2. The dual temperature actuated valve of claim 1 wherein said at least one valve member includes a first valve member movable between an open position and a closed position and a second valve member movable between an open position and a closed position; and
said passageway being at least partially open when said first valve member is away from said closed position and said second valve member is away from said closed position.
3. The dual temperature actuated valve of claim 1 wherein said passageway includes a first segment and a second segment;
said first segment is open when said first temperature is greater than said first predetermined temperature; and
said second segment is open when said second temperature is less than said second predetermined temperature.
4. The dual temperature actuated valve of claim 3 wherein said passageway is open when said first segment and said second segment are open; and
said passageway is closed when at least one of said first segment is closed and said second segment is closed.
5. The dual temperature actuated valve of claim 1 wherein said inlet is a first inlet and said valve housing defines a second inlet in fluid communication with said outlet.
6. The dual temperature actuated valve of claim 1 wherein said outlet is a first outlet and said valve housing defines a second outlet in fluid communication with said inlet.
7. The dual temperature actuated valve of claim 1 wherein said first temperature sensor is a portion of a first wax motor and said second temperature sensor is a portion of a second wax motor; and
said first wax motor and said second wax motor are operably coupled to said at least one valve member.
8. A fuel system comprising:
a fuel tank and at least one fuel injector;
a supply line extending between an outlet of said fuel tank and an inlet of said at least one fuel injector;
a return line extending between an outlet of said at least one fuel injector and an inlet of said fuel tank;
a bypass passageway extending between said supply line and said return line;
a valve positioned in said bypass passageway;
said valve being movable toward an open position when fluid in said return line is relatively warm and fluid in said supply line is relatively cold; and
said valve being movable toward a closed position when at least one of fluid in said return line is relatively cold and fluid in said supply line is relatively warm.
9. The fuel system of claim 8 including a fuel pump being operably positioned in said supply line.
10. The fuel system of claim 9 wherein said bypass passageway includes a first segment and a second segment; and
a first valve member is positioned in said first segment and at least partially positioned in said valve and a second valve member is positioned in said second segment and at least partially positioned in said valve.
11. The fuel system of claim 10 wherein a first wax motor is operably coupled to said first valve member and a second wax motor is operably coupled to said second valve member.
12. The fuel system of claim 11 including a filter, wherein said valve is mounted on said filter.
13. The fuel system of claim 12 including a first temperature sensor in said supply line and a second temperature sensor in said return line.

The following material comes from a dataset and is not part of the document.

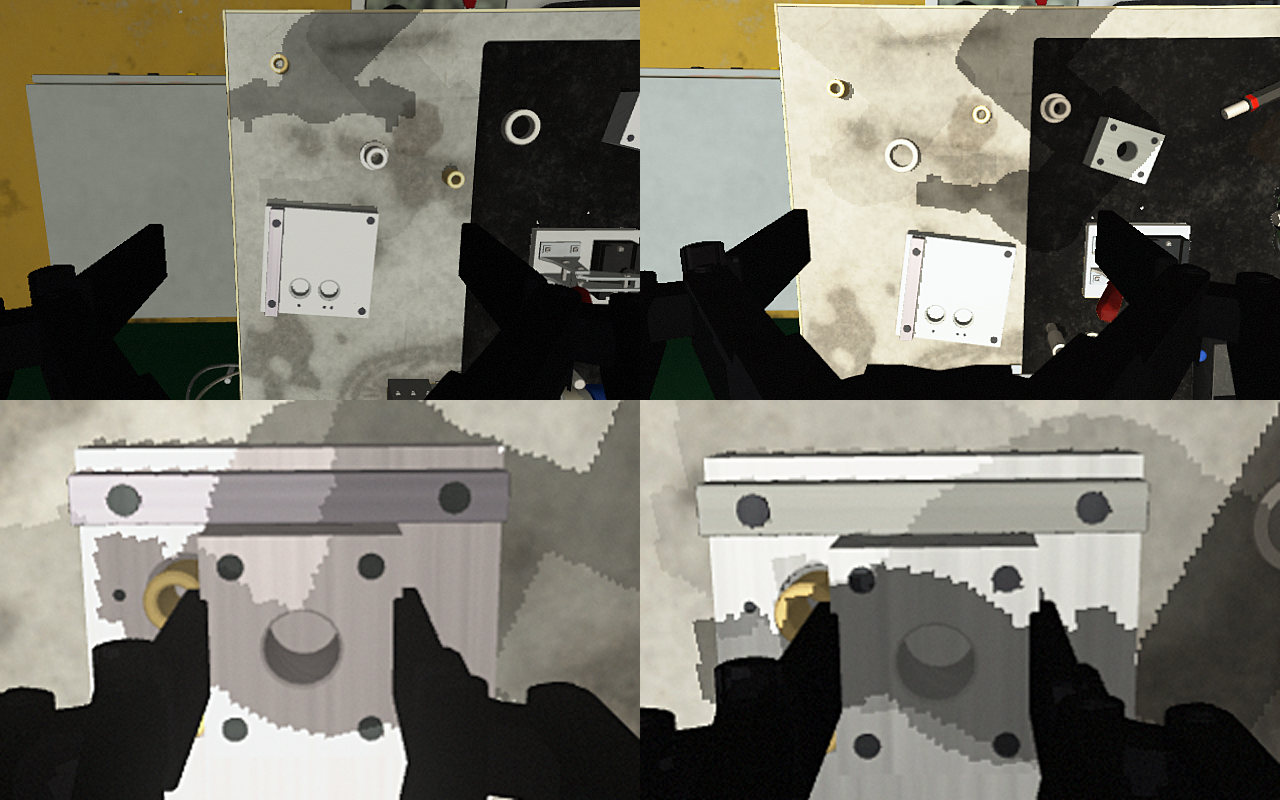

14. The fuel system of claim 13 wherein said fuel tank outlet is fluidly connected to said at least one fuel injector inlet when said valve is in said closed position and away from said closed position; and
said at least one fuel injector outlet is fluidly connected to said fuel tank inlet when said valve is in said closed position and away from said closed position.
15. A method of controlling a bypass passageway comprising:
providing a bypass valve positioned in a passageway between a first line and a second line;
opening said passageway when fluid in said second line is relatively warm and fluid in said first line is relatively cold; and
closing said passageway when at least one of fluid in said second line is relatively cold and fluid in said first line is relatively warm.
16. The method of claim 15 wherein said step of opening said passageway includes moving said valve toward an open position; and
said step of closing said passageway includes moving said valve toward a closed position.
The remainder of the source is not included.